Delfprüfungen

Félicitations!

Enfin… Ça y est!

Nach nervenaufreibenden Monaten haben wir die DELF-Prüfungen endlich geschafft! Wer hätte gedacht, dass wir diesen Satz jemals sagen würden?

Seit September 2007 wird in 154 verschiedenen Ländern das DELF-Programm (Diplôme d’Etudes en langue française) angeboten und dabei wird auf das Erlangen einer der wichtigsten französischen Zertifikate hingearbeitet, das es einem z.B. erleichtert, später in einem französischsprachigen Land zu studieren.

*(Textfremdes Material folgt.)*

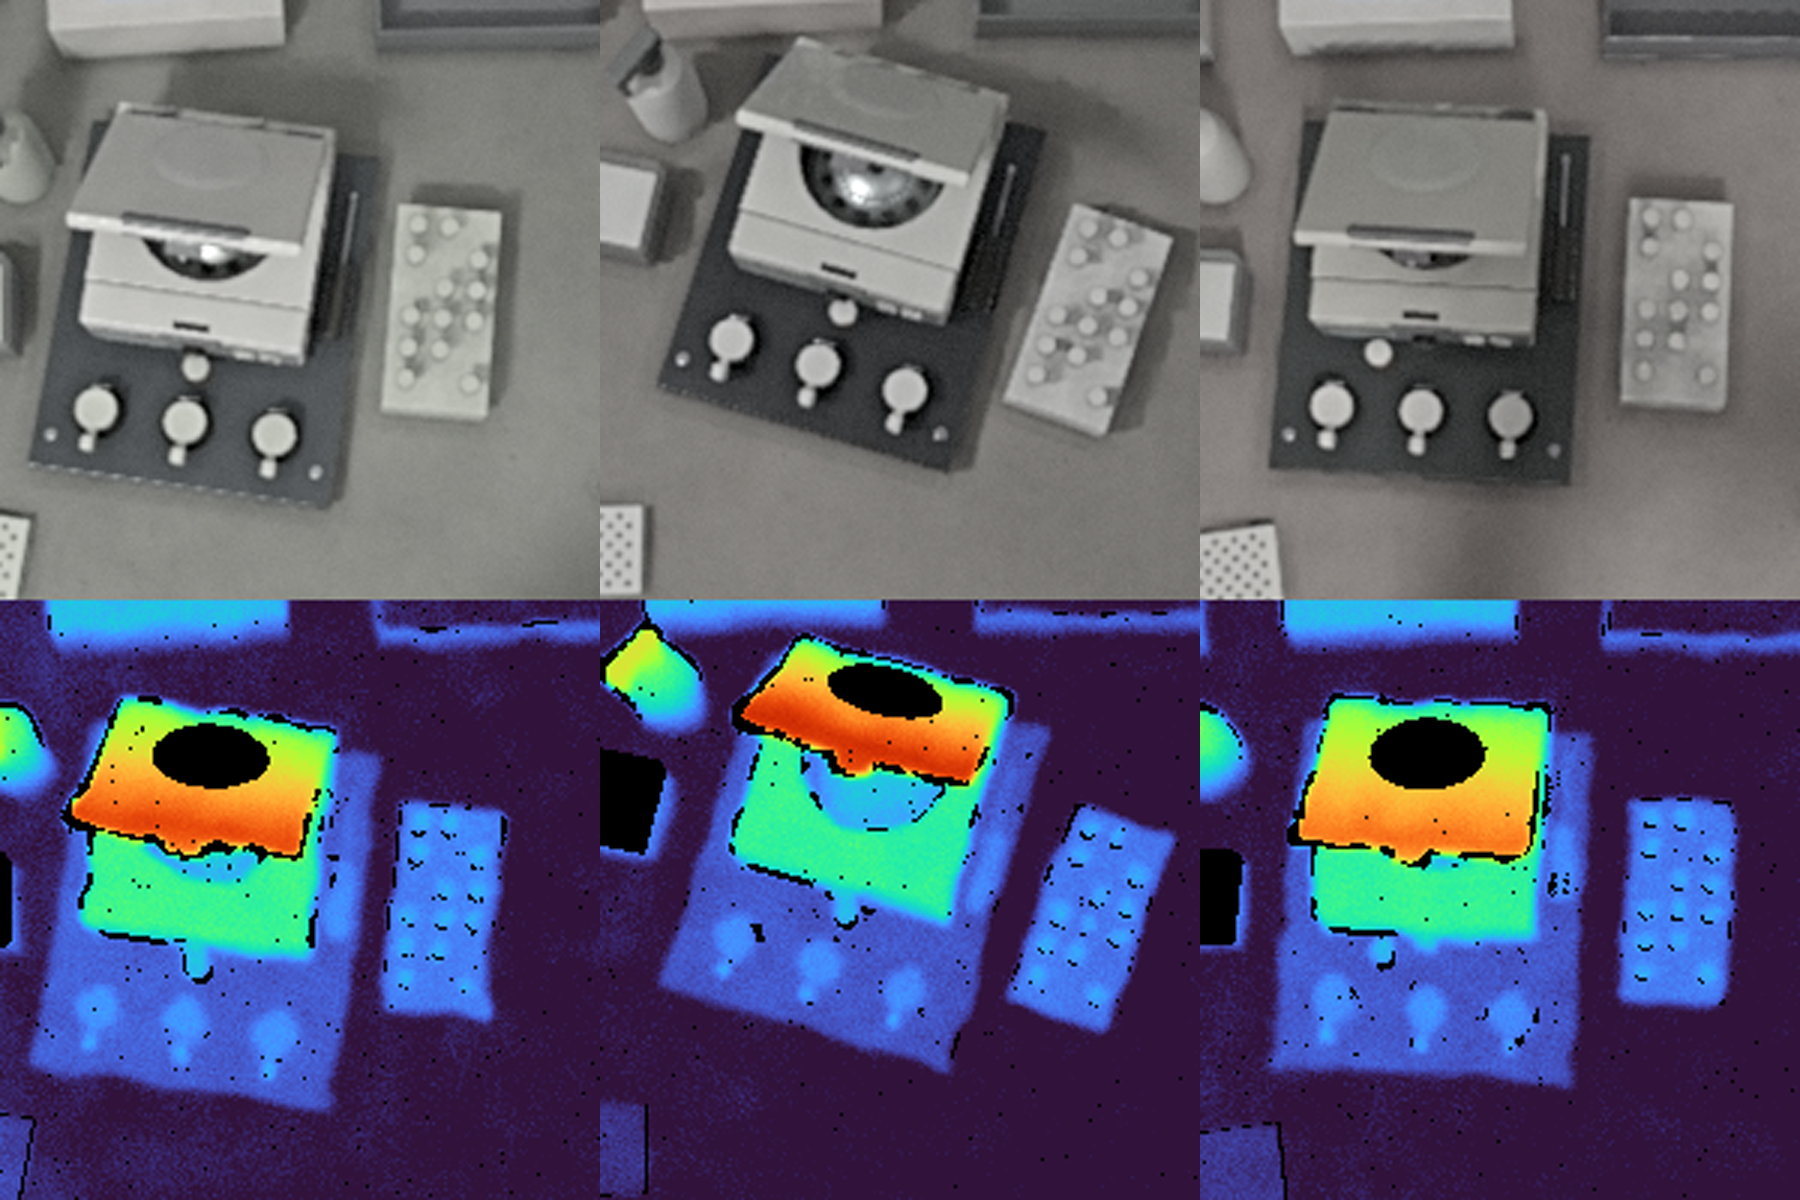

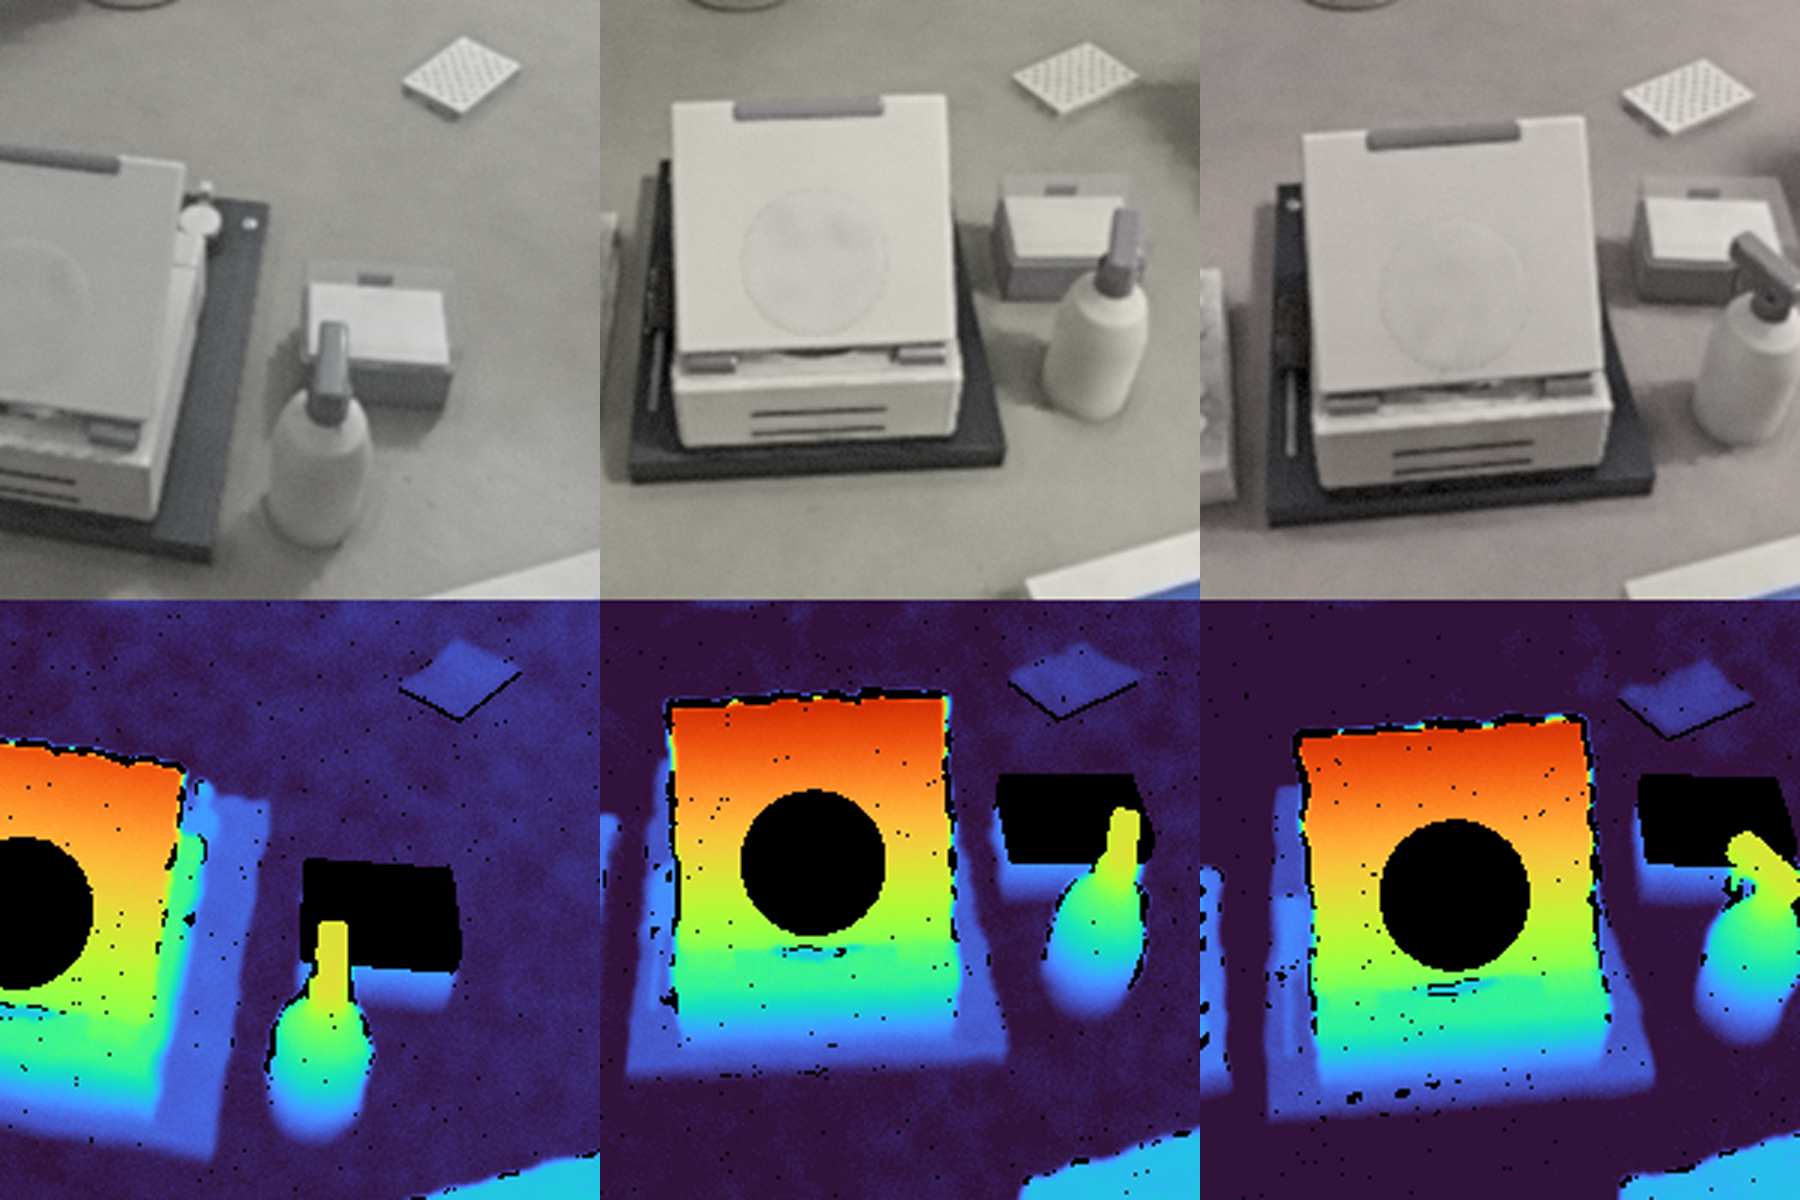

Am St.-Ursula-Gymnasium haben insgesamt  fünf Schülerinnen ihre Prüfung auf dem Niveau A2 absolviert und ein Schüler und eine Schülerin haben sich durch  B1 gekämpft. Die Vorbereitungen liefen bereits Anfang September zum Schuljahresbeginn, zunächst in Präsenz, auf Hochtouren. Es wurde gelesen, geschrieben und gesprochen, da der große Tag der schriftlichen Prüfung bereits regulär im Januar stattfinden sollte. Die mündliche Prüfung sollte ursprünglich im Februar stattfinden. Tja, bis dahin hatte aber noch niemand die Bekanntschaft mit dem zweiten Lockdown gemacht, welcher uns in NRW eine Woche vor den Weihnachtsferien ereilte.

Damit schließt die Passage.